I
had to listen this show from
Bellarmine College 12/7/68. There are some
excellent choices from this day in GD performance history, but today called for
an early show, one that included a Dark Star>St. Stephen>The Eleven
[nb: from a Dead Zone perspective, it is interesting
to note that this is one of the very rare shows when Garcia speaks didactically
to the audience. At the 3min mark after the
4th song “Death Don’t Have No Mercy,” Jerry tells the audience that
they don’t have to pay attention to the band, and, in fact, they should try
dancing, as “you might like it.” I
suppose the context of the performance is relevant, but it a rare gem of a
moment nonetheless.]
This work day started in Saint’s Café [cf. OPM OPM 231(32), October 3rd, OPM 260(261) November 2nd] and I mention this because in the course of striking up a conversation with a Penn State doctoral student in Rhetoric who is writing term paper that includes a study of Aristotle’s De Anima, specifically on memory and imagination, she directed me towards an entirely new place (pun intended) for thinking/writing on koinōnia: the category of rhetorical invention, which includes the topics (topoi – also means ‘places’, hence the pun). Within the context of Aristotle’s study of rhetoric the topoi “are the basic categories of relationships among ideas, each of which can serve as a template or heuristic for discovering things to say about a subject. ‘Topics of invention’ literally means ‘places to find things.’ Aristotle divided these into the ‘Common’ and ‘Special’ topics of invention, the former being more general, the latter relevant to each of the three branches of oratory.”[http://rhetoric.byu.edu/, emphasis mine] The common places to find things to say is the koinos topoi. Within the literary and rhetorical fields of study that have evolved over the millennia since Aristotle the two terms have been collapsed and reduced to topos or topoi, which denotes theme or motif, convention; and it is easy to see how memory is related to the topoi as places to find things to say. And at a very fundamental level what we are encountering is the foundation of all later scholarship and criticism: the topoi are the topics of study, scholarship, criticism. When the koinos topos (Latin locus communis) are ‘topics of invention’ they are the places where we locate things to say. When the koinos topos are gathered in the προγυμνάσματα (progymnasmata, ‘fore-exercises’) they denote the introductory or preliminary exercises of students in rhetoric that moved into those common places to locate figures of thinking. In order to learn how to think from a specific perspective, the student would practice a declamation, or ‘declare’ himself as another.
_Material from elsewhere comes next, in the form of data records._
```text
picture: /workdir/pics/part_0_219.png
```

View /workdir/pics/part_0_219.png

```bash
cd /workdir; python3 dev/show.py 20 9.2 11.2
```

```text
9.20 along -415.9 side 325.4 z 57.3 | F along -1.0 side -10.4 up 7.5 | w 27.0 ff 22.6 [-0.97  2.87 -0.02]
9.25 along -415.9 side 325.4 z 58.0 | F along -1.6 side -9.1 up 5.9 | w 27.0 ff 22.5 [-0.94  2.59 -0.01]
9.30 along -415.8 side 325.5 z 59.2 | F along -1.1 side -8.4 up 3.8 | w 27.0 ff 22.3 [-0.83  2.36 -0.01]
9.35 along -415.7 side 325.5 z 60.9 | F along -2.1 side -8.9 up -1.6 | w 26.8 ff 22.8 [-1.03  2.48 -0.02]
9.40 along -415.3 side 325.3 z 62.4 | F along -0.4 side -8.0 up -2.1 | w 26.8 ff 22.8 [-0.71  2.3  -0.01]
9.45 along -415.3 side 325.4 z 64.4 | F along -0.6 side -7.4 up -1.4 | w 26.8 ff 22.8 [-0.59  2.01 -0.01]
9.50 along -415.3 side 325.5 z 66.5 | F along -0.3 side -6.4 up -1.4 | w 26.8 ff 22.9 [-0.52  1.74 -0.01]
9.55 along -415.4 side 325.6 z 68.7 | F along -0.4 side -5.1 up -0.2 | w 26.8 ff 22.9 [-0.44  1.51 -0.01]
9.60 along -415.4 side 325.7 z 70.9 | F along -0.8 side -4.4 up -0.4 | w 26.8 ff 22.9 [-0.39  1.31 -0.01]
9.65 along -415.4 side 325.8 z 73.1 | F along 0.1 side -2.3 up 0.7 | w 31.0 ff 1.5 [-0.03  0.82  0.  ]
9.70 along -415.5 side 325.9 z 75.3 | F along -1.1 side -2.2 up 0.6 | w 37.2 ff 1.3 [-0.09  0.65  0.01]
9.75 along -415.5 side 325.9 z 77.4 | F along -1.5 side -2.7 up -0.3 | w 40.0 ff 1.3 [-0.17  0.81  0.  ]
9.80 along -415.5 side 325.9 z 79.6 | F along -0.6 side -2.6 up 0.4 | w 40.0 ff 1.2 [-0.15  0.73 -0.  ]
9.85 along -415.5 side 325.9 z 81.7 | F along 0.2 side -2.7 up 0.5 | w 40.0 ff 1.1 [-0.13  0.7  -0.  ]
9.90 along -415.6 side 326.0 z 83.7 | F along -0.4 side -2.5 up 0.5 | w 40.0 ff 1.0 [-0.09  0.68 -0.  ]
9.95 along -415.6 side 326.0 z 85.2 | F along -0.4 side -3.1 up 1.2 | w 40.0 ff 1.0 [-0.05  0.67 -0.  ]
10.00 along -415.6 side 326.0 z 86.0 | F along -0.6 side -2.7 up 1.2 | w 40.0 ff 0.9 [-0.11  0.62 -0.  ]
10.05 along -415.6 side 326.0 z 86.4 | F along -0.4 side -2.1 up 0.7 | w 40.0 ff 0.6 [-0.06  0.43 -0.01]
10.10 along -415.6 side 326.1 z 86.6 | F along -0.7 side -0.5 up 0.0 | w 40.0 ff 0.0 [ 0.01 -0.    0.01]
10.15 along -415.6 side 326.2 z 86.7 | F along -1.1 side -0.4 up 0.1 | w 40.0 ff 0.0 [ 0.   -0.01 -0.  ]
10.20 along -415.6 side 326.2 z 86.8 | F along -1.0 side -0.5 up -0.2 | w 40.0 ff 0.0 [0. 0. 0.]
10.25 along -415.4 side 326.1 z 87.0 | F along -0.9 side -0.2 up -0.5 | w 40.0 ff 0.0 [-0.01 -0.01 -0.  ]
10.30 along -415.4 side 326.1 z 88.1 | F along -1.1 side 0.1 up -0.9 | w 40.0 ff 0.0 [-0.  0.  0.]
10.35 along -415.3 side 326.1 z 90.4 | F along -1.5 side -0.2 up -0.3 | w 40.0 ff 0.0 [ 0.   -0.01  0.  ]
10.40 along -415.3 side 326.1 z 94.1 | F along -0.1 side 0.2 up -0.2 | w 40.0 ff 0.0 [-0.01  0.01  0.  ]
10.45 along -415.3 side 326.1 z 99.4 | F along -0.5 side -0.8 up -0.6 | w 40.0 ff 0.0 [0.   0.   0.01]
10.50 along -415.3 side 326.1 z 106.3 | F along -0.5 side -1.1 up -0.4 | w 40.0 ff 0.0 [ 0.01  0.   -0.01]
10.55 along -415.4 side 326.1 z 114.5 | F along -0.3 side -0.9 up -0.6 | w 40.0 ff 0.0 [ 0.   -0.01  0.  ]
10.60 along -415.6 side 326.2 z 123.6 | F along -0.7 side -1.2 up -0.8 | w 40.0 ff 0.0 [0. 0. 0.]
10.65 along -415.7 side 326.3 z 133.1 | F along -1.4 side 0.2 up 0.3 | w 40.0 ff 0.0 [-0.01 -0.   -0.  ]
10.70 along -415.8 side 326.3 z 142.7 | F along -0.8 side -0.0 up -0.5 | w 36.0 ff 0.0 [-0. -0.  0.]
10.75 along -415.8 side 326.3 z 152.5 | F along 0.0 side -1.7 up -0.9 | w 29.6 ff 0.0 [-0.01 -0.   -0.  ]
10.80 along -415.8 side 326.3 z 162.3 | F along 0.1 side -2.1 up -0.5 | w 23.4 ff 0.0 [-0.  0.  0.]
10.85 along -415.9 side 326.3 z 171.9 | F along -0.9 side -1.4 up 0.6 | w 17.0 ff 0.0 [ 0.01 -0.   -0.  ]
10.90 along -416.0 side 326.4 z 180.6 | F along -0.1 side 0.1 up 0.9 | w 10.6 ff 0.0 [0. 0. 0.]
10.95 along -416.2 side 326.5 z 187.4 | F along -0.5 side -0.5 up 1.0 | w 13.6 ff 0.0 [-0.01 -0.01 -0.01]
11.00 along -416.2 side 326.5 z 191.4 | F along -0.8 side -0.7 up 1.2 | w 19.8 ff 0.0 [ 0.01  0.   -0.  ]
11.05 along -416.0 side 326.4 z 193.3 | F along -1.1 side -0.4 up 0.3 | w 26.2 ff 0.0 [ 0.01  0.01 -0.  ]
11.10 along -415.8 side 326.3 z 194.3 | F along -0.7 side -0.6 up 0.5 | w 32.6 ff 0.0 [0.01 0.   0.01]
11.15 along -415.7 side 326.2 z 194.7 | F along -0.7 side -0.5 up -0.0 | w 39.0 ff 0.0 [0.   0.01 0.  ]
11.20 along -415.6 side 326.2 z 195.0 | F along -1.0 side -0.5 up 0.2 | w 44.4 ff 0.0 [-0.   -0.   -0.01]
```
To complete the trinity of possible usages, a third denotation of koinos topos is as a short, pithy, statement; synonym of maxim, adage, proverb, or what I generically call ‘fragment’.
The preceding is an
important promissory note for all future writing/thinking on koinōnia, as well as experiments with
the learning community. Here I have in
mind an entirely new way of orchestrating what I have been this past year
calling apathetic reading. And I foresee how this will work well at the
beginning of the spring 2015 terms with Rocha’s revised and newly published
primer. What seems most
significant is the commonplace of community learning as a place of resources, and ‘topics of invention’ or,
for me, places of experimentation. To be
continued…
So what happened this
morning at Saint’s Café is a demonstration of what is stated at the very
beginning of the meditation from 12/7/14: “Only someone who has experienced the
futility of the conversation of ‘I’ and ‘me’ is capable of being a [colleague]…”(BL 302) [nb: at this point ‘friend’ has been replaced by ‘colleague’ or the
Spanish colega, which I prefer for
both scholarly and personal reasons. Colega does better the work of offering replacement
that is also a displacement. But
colleague will also be deployed. The
choice will be random, for now. However,
for anyone who might be checking my citations in the first edition of Being and Learning (Sense:2012), please
be warned of the changes I am making here in BL 2.0] The conversation between
‘you’ and ‘me’ offers us the possibility of learning. It begins by the identification of something
we have in common, such as ‘Aristotle.’ I ask of your relation to Aristotle,
and in the course of our dialogue you disclose to me a new ‘Aristotle’, one
that has not yet been said to me before, and one that I have not yet said. It
is obvious that ‘self-study’ is only partially important for the work of the
learning community; in being preparatory, or what Irigaray describes as the ‘thinking’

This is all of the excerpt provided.